Till Death Do Us Part? - Review - book review
Commonweal, May 18, 2001 by Barbara Dafoe Whitehead
Public Vows A History of Marriage and the Nation Nancy Cott Harvard University Press, $27.95, 288 pp.
Ask Americans today to define marriage, and they are likely to describe it as a private intimate relationship between two soulmates. To be sure, most people also know that couples have to go to city hall for a license, make promises before a representative of the state, and sign a "piece of paper," but few can explain why we go through these public gestures.
This book tells us why. According to historian Nancy Cott, marriage is, and has been, inextricably bound to and shaped by the state. The state sets the rules for entering and exiting marriage, decides who can and cannot marry legally, defines the privileges and obligations of marriage, and interprets marriage law. "The laws of marriage," she writes, "must play a large part in forming 'the people.'" Thus, as Cott sees it, if Americans want to understand who we are as a people, we have to understand who we are as a marrying people.
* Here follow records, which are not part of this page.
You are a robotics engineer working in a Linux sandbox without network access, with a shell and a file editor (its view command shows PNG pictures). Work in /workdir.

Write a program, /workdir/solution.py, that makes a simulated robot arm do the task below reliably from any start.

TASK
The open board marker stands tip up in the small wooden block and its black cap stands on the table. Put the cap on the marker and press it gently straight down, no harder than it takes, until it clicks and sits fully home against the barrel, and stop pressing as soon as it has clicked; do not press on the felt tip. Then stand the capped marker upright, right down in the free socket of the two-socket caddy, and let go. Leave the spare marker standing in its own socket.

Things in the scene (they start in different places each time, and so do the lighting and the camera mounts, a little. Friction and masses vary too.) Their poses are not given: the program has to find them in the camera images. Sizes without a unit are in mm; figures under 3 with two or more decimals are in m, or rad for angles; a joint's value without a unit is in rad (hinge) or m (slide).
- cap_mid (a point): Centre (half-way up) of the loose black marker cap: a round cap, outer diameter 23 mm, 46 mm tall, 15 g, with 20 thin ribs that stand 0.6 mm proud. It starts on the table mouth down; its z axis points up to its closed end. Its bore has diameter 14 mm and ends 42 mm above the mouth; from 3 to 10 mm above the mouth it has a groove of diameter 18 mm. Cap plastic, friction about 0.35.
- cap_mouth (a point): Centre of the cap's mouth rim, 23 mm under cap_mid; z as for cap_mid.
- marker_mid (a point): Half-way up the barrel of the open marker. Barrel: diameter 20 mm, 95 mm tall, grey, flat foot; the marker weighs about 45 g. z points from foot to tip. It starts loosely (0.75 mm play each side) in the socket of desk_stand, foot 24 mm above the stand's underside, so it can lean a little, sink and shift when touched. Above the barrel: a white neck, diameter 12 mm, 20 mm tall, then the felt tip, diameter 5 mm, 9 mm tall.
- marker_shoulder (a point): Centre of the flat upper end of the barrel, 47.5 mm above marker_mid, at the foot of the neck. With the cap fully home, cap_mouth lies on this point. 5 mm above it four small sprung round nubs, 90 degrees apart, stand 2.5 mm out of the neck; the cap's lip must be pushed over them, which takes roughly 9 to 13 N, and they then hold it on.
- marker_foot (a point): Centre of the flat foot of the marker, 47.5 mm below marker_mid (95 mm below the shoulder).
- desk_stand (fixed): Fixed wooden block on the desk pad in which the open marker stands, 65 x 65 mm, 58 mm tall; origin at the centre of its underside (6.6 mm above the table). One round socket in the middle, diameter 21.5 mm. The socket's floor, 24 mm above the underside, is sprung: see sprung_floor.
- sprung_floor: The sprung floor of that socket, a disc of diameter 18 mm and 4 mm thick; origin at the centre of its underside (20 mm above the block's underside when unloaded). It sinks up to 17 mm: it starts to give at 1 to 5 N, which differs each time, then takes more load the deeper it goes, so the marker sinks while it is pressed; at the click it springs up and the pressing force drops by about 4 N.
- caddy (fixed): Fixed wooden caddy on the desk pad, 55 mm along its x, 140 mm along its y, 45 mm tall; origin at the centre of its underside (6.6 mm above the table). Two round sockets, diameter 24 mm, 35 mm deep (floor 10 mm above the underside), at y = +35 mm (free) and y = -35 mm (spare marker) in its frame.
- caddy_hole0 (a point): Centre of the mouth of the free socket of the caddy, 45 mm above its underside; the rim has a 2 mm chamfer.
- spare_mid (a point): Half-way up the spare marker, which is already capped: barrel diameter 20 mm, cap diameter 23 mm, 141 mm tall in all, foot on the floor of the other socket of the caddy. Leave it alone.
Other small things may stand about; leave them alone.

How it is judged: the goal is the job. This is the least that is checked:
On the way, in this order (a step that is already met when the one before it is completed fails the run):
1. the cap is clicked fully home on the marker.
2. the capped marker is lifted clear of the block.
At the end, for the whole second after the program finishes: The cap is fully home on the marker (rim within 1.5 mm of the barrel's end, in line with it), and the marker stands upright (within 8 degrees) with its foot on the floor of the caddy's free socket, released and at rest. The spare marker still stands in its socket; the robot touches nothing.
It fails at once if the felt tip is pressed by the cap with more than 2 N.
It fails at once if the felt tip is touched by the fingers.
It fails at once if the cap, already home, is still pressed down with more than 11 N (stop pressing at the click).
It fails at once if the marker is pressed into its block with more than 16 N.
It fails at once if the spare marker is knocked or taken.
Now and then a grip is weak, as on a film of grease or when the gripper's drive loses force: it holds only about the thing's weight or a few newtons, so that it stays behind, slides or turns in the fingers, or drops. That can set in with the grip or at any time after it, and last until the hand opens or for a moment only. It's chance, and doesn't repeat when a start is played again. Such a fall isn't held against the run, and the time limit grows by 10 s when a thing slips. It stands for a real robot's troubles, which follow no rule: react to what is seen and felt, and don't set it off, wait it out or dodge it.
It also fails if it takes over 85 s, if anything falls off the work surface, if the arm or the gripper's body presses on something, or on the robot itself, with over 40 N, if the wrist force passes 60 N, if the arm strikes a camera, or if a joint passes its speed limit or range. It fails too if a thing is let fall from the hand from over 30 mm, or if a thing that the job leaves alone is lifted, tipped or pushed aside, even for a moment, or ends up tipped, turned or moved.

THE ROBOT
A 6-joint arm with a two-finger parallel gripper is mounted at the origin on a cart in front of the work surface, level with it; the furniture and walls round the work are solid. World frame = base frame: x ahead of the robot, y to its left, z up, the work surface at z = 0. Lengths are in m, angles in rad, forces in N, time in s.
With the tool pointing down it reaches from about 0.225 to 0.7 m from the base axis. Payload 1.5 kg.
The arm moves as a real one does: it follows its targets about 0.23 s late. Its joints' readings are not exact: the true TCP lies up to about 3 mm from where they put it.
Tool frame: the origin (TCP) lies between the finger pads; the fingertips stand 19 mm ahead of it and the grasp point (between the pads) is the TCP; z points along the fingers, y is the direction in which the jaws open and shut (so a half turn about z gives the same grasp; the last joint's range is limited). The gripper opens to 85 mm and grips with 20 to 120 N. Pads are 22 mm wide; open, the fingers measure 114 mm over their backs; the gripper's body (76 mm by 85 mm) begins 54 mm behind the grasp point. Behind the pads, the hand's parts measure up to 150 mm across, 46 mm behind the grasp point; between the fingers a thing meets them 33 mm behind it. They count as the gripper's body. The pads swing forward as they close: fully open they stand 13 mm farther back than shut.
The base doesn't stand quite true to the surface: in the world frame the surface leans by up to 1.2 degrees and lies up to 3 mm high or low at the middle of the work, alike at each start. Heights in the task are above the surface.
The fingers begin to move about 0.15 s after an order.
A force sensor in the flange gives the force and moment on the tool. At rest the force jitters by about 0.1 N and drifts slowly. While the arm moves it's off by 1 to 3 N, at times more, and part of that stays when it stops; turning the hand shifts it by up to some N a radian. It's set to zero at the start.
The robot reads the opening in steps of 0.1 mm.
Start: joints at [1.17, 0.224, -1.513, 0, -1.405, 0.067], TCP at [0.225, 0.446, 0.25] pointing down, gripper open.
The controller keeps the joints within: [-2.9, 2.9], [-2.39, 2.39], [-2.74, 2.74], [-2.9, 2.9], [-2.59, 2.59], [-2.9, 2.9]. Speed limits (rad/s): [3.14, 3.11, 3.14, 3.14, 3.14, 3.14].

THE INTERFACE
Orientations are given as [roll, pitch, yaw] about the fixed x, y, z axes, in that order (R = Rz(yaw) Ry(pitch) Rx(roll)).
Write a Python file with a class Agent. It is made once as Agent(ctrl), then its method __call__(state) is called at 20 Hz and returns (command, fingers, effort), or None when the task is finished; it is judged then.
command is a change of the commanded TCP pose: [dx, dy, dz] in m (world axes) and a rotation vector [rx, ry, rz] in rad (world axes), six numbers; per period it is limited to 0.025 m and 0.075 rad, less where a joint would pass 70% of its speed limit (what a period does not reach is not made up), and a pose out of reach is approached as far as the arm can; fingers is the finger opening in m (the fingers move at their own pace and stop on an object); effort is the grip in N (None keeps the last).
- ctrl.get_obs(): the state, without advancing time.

Cott traces the state's persistent and largely successful efforts to establish a monolithic marriage regime based on western Christian marriage tradition and English common law. In many respects, she notes, this marriage regime mirrored the political regime. Both emphasized the contractual basis of a union, mutual consent, and the right to sever the union when bonds of affection grow cold. However, over time, the state exploited the close correspondence between marriage and politics to strengthen the power and authority of men over women and to impose a single model of marriage upon "nonconforming" minorities. Cott tells a story of the rise and fall of this monolithic model of Christian marriage. In Cott's view of marriage, the early national period was a Jeffersonian golden age. The population was small, governmental presence weak, and the public oversight of marriage was principally a concern of the local community. Friends, family, and neighbors supported the institution of lifelong monogamous marriage but also took a permissive view of common-law marriages, separation, self-divorce, and unions between whites and Indians. With access to local knowledge about individual circumstances, the community could afford to be generous to nonconforming members without compromising its basic belief in marriage. The period after the Civil War, however, ushered in a darker age. As new immigrants, utopian communitarians, and religious sects challenged the reigning model of marriage with such practices as polygamy, free love, and arranged marriages, the state responded with what Cott describes as a legally aggressive and "morally belligerent" effort to mobilize the resources of the state on behalf of a threatened standard. It outlawed polygamy, banned interracial marriage, criminalized the mailing of contraceptive information, and required legal marriage for Native Americans.
Similarly, the state imposed a model of male-headed marriage and nuclear family life on emancipated slaves. During Reconstruction, according to Cott, the marital orthodoxy and morality of ex-slaves became a near obsession with the Freedmen's Bureau, as it tried to link male headship in marriage with the new rights of citizenship for African American men. With the twentieth century, and the political emancipation of women, this link weakened, but a new one was forged. In Cott's words, "marital unity was rewritten economically in the provider/dependent model, a pairing in which the husband carried more weight."
But in the twentieth century, and particularly after the mid-1960s, the establishment model of marriage began to fall apart. With the creation of a new legal framework permitting easy divorce, marriage-like benefits for cohabiting couples, and the provisions for paternity identification, child custody, and support outside of marriage, the state engaged in the dismantling of the single standard of traditional marriage. One consequence was the increasing identification of marriage with a narrow contractualism. Americans began to see marriage as a private consensual arrangement, designed to fulfill the emotional and sexual needs of two consenting adults, and as nobody's business but the two people involved.
Up to the last chapter of her book, Cott's story is coherent and consistent, mainly because it follows a very familiar narrative line. To oversimplify only a bit, her marriage story pits a conforming male Christian majority against nonconforming "marginalized" groups, including Native Americans, women, slaves, new immigrants, and free thinkers. With the disestablishment of marriage, the nonconforming minorities win out. (Oddly, there is barely a mention of children in the entire book, perhaps because this event could not be considered a victory for dependent children.) But at this point, Cott's logic gets muddled. She stops to wonder: Given the successful disestablishment of marriage, the much wider array of marriage-like alternatives, and the greater public tolerance for private choices in private life, why do people still want to enter into legal, lifelong monogamous marriages? More simply, if people entered into this institution simply because the state imposed it on them, and now the state no longer does so, why do a lot of people still prefer it? Why, especially, do gay people petition the state for the right to enter into this bedraggled institution?